One area fertilizer dealer would disagree saying they (his company) are in a bind as well. Last year's nitrogen surplus is already spoken for, and as of March 13th they are still unable to get it from their suppliers.

Holtkamp likens the nitrogen shortage to the gasoline shortage.

"Not too long ago gasoline prices went way up because of "shortages'. Officials looked at the prices up the chain (of suppliers) and the closer they got to the top, gas prices started coming down."

"Of course now we're happy to pay a lower price because it's lower than the high." But he adds, what we pay now at the pump is still higher than we were paying before the price jump.

"And we're happy!" Holtkamp laughs then adds, "I think maybe it (the price jump in nitrogen) needs to be looked into. Can we lay the blame somewhere?"

Other companies say getting nitrogen isn't a problem. An Illinois dealer said his company had plenty of nitrogen available for spring use, but it's about $110 more a ton than it was last fall. "Farmers who could fertilize in the fall are feeling pretty full of themselves right now." He clarified by saying that most Illinois farmers didn't get to harvest until late last fall so many of them didn't have the time or the manpower to fertilize for the 2001 crop before winter set in.

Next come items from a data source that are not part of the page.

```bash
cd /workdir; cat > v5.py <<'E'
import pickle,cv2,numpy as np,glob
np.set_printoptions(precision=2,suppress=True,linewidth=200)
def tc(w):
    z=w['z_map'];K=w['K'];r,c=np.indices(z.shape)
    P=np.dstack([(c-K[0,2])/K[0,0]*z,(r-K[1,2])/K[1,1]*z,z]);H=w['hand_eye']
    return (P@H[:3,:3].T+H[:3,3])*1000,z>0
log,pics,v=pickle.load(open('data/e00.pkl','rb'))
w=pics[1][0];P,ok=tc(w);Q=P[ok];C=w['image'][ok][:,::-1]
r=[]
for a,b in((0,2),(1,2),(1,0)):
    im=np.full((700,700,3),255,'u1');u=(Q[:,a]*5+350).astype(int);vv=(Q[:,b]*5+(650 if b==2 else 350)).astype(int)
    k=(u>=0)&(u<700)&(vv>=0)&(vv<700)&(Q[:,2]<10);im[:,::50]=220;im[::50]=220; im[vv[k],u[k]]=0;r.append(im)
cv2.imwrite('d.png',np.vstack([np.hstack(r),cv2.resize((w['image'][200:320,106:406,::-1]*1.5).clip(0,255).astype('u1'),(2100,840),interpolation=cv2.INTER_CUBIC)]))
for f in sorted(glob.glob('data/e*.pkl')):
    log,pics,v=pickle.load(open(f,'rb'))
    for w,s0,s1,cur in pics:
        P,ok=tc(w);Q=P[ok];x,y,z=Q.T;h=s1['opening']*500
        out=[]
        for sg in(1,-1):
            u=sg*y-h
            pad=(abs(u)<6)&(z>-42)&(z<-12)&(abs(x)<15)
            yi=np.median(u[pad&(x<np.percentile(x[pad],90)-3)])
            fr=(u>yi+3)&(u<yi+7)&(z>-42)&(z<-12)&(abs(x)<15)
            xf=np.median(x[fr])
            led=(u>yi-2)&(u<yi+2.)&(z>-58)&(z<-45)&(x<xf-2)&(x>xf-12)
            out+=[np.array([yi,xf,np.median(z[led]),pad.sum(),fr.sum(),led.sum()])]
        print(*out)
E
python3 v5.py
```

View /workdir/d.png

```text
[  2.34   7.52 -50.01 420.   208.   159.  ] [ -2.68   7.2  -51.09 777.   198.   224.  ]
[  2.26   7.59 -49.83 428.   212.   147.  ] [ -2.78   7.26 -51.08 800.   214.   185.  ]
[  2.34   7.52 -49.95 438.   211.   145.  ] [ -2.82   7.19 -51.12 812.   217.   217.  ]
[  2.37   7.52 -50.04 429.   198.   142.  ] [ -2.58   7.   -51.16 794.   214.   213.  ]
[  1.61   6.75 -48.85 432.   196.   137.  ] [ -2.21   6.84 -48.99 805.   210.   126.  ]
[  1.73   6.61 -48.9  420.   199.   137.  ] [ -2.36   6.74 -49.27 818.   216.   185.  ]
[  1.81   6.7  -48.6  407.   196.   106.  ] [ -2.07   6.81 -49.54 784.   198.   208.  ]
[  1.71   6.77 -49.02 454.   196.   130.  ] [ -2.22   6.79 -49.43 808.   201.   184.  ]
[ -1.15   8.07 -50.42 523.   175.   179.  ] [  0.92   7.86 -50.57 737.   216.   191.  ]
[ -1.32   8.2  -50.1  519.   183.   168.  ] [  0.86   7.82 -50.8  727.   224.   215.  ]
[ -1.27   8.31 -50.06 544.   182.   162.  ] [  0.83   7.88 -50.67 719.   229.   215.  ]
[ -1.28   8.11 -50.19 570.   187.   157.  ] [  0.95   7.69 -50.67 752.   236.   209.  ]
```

A random survey of area (Iowa, Illinois, and Missouri) dealers showed the price of anhydrous ammonia ranged from $410/ton to $425/ton. Iowa and Missouri appear to have seen the biggest price increases - almost $200/ton more than last fall.

Where dealers are having difficulty getting anhydrous, there are other forms of nitrogen available to customers: In dry form which releases N more slowly but costs about the same; or another liquid solution with lower nitrogen content which would lower the cost some.

Lee County Extension Director Bob Dodds says the best defense at the moment against the increase in nitrogen costs is to not apply more than is needed. According to Dodds the extension service has testing available to farmers who want to be as exact as possible.

Lee County has about 77,000 acres in corn and farmers will need to purchase about 7,000 tons of nitrogen this spring. "It's going to be tough on Lee County farmers. No doubt about it," Dodds said.